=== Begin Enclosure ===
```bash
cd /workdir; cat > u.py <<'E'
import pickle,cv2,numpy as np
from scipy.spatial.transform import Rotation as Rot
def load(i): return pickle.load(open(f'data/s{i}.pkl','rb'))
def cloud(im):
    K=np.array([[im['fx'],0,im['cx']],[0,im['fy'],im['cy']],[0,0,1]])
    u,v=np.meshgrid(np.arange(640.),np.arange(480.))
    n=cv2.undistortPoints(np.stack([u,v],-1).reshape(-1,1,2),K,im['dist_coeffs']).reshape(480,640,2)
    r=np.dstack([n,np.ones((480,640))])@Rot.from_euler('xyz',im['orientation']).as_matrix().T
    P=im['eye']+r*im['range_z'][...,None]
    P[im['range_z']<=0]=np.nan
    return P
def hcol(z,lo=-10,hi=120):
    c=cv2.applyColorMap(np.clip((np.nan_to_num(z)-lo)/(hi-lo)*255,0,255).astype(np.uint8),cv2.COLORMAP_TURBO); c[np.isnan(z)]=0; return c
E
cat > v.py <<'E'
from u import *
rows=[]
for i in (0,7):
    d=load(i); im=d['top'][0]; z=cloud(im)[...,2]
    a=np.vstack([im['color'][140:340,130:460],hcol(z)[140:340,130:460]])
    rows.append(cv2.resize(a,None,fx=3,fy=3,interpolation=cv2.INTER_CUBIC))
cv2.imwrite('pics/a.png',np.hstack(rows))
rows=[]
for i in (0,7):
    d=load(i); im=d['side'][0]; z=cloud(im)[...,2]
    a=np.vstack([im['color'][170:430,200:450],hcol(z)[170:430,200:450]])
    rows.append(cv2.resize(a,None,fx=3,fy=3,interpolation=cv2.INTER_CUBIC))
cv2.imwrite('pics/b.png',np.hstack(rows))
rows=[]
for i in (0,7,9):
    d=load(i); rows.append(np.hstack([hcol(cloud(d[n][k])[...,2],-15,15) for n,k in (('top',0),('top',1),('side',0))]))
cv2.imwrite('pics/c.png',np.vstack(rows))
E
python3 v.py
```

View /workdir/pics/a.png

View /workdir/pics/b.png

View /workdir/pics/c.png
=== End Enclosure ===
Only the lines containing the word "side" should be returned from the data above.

    d=load(i); im=d['side'][0]; z=cloud(im)[...,2]
    d=load(i); rows.append(np.hstack([hcol(cloud(d[n][k])[...,2],-15,15) for n,k in (('top',0),('top',1),('side',0))]))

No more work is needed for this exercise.